Windows OS に対してクラウドが提供する保護や AI の進化により、サイバー攻撃は困難になっていますが、攻撃者も迅速に変化し、新たなターゲットを狙っています。それは、現時点では攻撃を検知することができないハードウェアとソフトウェアの境界部分です。既に、マイクロソフトは、パートナーと共に、アイデンティティ、OS、ハードウェアの高度な保護を提供するセキュアコア PC などのイノベーションにより、このような高度なサイバー犯罪者への対策を進めています。

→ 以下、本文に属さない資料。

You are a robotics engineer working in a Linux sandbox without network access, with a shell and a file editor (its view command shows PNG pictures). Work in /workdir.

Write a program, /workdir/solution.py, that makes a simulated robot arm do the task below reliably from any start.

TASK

現在そして将来においてお客様を確実に保護するために、本日、マイクロソフトはシリコンパートナーと共に、Windows セキュリティの新たなビジョンを発表します。AMDIntelQualcomm Technologies, Inc. という主要シリコンパートナーとの協力の下、マイクロソフトは、セキュリティプロセッサ Microsoft Pluton を発表します。Xbox と Azure Sphere で最初に活用されたこのチップツークラウド (chip-to-cloud) のセキュリティテクノロジは、将来の Windows PC のセキュリティを一層強化すると共に、エコシステムと OEM パートナーによる新たな取り組みの始まりを告げるものです。

将来の Windows PC におけるマイクロソフトのビジョンは、セキュリティを中核部分である CPU に組み込むことで、ハードウェアとソフトウェアを緊密に統合し、最終的にあらゆる攻撃パターンを排除するというものです。この革新的なセキュリティプロセッサの設計により、攻撃者がオペレーティングシステムの背後に隠れることが難しくなり、物理的な攻撃に対する防御力が高まり、認証情報や暗号鍵の盗難を防ぎ、ソフトウェアのバグからの回復機能が提供されます。

Pluton の設計が CPU レベルで Windows セキュリティを再定義

現在、ほとんどの PC のオペレーティングシステムのセキュリティの中核機能は、TPM (Trusted Platform Module) と呼ばれる、CPU とは独立したチップにより提供されます。TPM は、暗号鍵やシステムの健全性を検証する情報を安全に保存できるよう支援するハードウェア構成要素です。Windows は、10 年以上にわたり、Windows Hello や BitLocker といった多くの重要機能の基盤として TPM をサポートしてきました。TPM が重要なセキュリティ作業に効果的であったことから、攻撃者は、特に、PC を盗難したり、一時的にPC に物理的にアクセスしたりできる状況において、新たな攻撃方法を採用し始めました。この高度な攻撃手法は、CPU と TPM の間の通信経路、典型的にはバスインタフェースをターゲットにしたものです。バスインタフェースは CPU とセキュリティプロセッサ間の情報共有を提供しますが、同時に、物理的攻撃を行う攻撃者が移動中のデータを盗聴したり改竄したりする手段にもなります。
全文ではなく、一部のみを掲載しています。